Reputation: 12307
In my HTML structure, I have it set up like this:
<body>
<main>
<section>
...
</section>
<aside>
...
</aside>
</main>
</body>
The problem is, not all pages have <aside>
I need to select <section>
and give it a max-width: 500px;
ONLY when <aside>
is present. The default is section { max-width: 1000px; }
(when <aside>
is absent)
Unlike in Selector for one tag directly followed by another tag the user [asking the question] wants to style "B" ALL the time. Also, in this question, the user wants to select "B" (not "A")
<section>
ONLY if <aside>
is present.Upvotes: 36
Views: 39333
Reputation: 61
You can achieve it with the :has() selector, as follows:
:has(main aside) {
section {
max-width: 500px;
}
}
Upvotes: 1
Reputation: 5084
You can achieve what you want by using a trick to check if the <section>
element is the only element in <main>
. This will not work, if there are any other elements there.

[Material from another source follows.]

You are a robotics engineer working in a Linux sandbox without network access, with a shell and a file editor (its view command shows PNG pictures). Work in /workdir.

In your case it should work like this (http://jsfiddle.net/Ljm323qb/2/):
section {
max-width: 500px;
}
/* The STAR of the show */
section:only-child {
max-width: 1000px;
}
As illustrated in this codepen: http://codepen.io/omarjuvera/pen/ByXGyK?editors=110
There's the +
selector which would select a sibling that comes right after the element (https://developer.mozilla.org/en-US/docs/Web/CSS/Adjacent_sibling_selectors)
And there's the ~
selector which selects all following siblings (https://developer.mozilla.org/en-US/docs/Web/CSS/General_sibling_selectors)
You could achieve it by putting the <aside>
element before the <section>
element and using a sibling selector.
Here's an example: http://jsfiddle.net/Ljm323qb/1/
A quick look in the future
Soon this will be possible, with a new :has
pseudo class (http://dev.w3.org/csswg/selectors-4/#relational)
You'll be able to call something like main:has(> aside) > section { ... }
but we'll have to wait for that, unfortunately :(
Upvotes: 55
Reputation: 4318
<body>
<main>
<aside>
...
</aside>
<section>
...
</section>
</main>
</body>
aside ~ section {
max-width: 500px;
}
Upvotes: 5
Reputation: 1538
You can toggle a class .haveSidebar
to the body tag using jQuery and make your CSS for the section
tag depends whether this class exists on the body tag or not:
HTML
<main>
<section>
</section>
<aside>
</aside>
</main>
CSS
main {
width:100%;
}
main aside {
width:300px;
background:red;
min-height:300px;
float:left;
}
main section {
width:100%;
background:green;
min-height:300px;
float:left;
}
body.haveSidebar main section {
width: calc(100% - 300px);
}
JS
var sideBar = $('body > main > aside');
if (sideBar.length > 0) {
$('body').addClass('haveSidebar');
} else {
$('body').removeClass('haveSidebar');
}
Update
Solution without calc()
, by using margin-left
property
main aside {
width:300px;
background:red;
min-height:300px;
position:relative;
}
main section {
width:100%;
background:green;
min-height:300px;
float:left;
}
.haveSidebar main section {
margin-left:301px;
}
Upvotes: 3
Reputation: 8157
It would be fairly straightforward to accomplish this with JavaScript.
For example this will work:
<script>
window.onload = function() {
if (document.getElementsByTagName('aside')[0]) {
document.getElementsByTagName('section')[0].style.max-width = '500px';
} else {
document.getElementsByTagName('section')[0].style.max-width = '1000px';
}
}
</script>
Upvotes: 0
Reputation: 13599
Try this, i believe it can only be done with some javascript.
if ($('main').find('aside').length>0)
{
$('main').find('section').addClass('specificSection');
}
Upvotes: 0
Reputation: 3939
If you have the possibility to put your aside element before the section one, you can use the adjacent sibling selectors:
aside + section{ max-width: 500px }
Upvotes: 0
Reputation: 51
Even though it's not the neatest way of doing things, you can run on document ready javascript function, to check if aside tag exists, and inject an in-line css to the section tag accordingly.